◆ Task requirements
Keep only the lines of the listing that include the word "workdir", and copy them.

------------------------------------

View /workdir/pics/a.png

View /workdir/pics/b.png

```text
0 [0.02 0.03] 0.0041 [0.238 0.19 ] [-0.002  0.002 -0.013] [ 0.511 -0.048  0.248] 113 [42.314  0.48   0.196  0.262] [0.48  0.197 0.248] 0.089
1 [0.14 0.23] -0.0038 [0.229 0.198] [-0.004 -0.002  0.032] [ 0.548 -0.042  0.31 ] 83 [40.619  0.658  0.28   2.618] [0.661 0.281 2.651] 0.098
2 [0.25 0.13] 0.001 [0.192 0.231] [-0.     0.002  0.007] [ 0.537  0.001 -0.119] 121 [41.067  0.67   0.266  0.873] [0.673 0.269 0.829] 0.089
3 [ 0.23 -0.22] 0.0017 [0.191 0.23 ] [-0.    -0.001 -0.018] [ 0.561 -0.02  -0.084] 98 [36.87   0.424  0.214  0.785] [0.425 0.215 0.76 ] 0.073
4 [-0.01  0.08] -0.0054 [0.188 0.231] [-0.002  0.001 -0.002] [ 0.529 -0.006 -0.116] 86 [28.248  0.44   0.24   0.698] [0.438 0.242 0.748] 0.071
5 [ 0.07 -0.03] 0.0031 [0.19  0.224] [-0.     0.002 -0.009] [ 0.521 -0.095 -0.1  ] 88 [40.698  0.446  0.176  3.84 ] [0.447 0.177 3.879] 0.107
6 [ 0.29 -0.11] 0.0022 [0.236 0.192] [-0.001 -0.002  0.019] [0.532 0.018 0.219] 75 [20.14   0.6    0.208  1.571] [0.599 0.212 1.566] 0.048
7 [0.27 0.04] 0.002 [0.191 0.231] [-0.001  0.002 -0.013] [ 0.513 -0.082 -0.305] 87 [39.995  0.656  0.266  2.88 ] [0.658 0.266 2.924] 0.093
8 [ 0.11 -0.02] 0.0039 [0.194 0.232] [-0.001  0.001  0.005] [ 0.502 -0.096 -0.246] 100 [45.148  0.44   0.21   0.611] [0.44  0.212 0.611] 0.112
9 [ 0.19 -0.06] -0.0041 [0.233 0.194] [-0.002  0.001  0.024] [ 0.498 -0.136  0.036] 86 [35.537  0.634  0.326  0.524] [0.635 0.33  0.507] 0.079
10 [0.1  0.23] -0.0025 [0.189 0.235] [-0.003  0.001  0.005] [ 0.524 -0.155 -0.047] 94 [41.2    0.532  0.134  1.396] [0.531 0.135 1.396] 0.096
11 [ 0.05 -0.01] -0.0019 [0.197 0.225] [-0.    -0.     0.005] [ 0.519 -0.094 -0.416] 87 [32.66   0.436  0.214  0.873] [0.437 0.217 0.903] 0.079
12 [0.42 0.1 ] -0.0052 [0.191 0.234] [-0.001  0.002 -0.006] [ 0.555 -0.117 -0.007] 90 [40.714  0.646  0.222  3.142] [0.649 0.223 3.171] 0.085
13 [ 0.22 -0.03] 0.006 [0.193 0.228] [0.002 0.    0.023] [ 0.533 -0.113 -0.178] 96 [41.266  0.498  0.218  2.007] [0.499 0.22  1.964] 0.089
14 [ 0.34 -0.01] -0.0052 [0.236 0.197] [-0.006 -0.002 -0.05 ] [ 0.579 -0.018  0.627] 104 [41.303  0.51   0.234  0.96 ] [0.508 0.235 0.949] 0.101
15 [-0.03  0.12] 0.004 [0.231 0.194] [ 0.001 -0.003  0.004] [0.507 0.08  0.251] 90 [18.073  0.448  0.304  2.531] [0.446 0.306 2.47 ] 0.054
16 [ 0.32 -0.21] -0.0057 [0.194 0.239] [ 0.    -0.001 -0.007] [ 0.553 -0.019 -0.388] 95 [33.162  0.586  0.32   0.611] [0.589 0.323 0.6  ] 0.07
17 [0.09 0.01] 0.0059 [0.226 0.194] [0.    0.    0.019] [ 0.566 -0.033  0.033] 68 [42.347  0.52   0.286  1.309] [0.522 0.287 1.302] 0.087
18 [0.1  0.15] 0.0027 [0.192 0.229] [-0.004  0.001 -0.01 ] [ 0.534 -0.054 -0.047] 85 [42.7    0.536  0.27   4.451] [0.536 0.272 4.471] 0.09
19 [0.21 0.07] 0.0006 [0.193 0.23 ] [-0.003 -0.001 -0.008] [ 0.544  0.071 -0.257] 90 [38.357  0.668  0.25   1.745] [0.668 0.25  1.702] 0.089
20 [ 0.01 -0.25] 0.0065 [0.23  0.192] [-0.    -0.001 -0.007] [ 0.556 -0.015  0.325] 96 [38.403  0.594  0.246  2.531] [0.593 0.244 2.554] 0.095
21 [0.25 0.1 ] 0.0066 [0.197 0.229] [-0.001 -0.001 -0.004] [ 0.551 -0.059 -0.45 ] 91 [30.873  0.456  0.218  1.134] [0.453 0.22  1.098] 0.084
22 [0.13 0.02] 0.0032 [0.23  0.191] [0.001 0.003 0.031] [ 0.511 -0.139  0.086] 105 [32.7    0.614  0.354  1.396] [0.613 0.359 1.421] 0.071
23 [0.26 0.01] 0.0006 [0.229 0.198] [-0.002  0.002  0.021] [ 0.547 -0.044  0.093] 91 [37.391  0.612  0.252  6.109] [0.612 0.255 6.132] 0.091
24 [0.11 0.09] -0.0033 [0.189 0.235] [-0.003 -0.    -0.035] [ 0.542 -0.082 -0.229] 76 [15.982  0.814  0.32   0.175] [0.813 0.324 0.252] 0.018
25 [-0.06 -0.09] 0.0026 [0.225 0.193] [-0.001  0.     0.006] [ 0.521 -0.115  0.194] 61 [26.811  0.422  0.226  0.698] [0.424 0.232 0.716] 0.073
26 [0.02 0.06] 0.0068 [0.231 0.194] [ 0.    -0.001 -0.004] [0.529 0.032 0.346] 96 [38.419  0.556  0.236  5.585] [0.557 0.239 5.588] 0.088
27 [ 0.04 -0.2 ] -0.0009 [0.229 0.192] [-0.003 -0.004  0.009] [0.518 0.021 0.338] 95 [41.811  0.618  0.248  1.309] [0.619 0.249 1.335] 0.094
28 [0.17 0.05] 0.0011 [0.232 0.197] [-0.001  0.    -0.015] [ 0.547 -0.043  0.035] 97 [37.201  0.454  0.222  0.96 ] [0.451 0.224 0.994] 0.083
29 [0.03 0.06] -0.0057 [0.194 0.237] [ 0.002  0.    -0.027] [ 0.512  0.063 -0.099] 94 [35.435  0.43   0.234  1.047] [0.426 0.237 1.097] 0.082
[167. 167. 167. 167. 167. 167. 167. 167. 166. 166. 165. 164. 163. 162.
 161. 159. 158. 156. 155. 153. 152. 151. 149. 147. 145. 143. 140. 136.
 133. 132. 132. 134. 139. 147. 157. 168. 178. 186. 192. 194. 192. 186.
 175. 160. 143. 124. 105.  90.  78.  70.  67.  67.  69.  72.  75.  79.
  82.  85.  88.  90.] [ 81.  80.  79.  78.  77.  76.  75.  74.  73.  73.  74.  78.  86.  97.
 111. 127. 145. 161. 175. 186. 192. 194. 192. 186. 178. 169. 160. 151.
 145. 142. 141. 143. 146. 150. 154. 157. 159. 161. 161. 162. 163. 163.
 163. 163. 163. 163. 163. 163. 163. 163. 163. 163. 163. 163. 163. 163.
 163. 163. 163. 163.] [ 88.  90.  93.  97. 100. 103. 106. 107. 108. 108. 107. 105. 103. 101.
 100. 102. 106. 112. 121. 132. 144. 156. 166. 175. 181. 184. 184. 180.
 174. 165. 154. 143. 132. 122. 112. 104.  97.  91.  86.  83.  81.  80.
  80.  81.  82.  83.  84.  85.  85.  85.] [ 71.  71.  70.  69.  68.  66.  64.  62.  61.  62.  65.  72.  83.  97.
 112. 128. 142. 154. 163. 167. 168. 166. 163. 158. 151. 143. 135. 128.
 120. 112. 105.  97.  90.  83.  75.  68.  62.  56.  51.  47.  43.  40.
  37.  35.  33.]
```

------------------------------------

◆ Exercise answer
View /workdir/pics/a.png
View /workdir/pics/b.png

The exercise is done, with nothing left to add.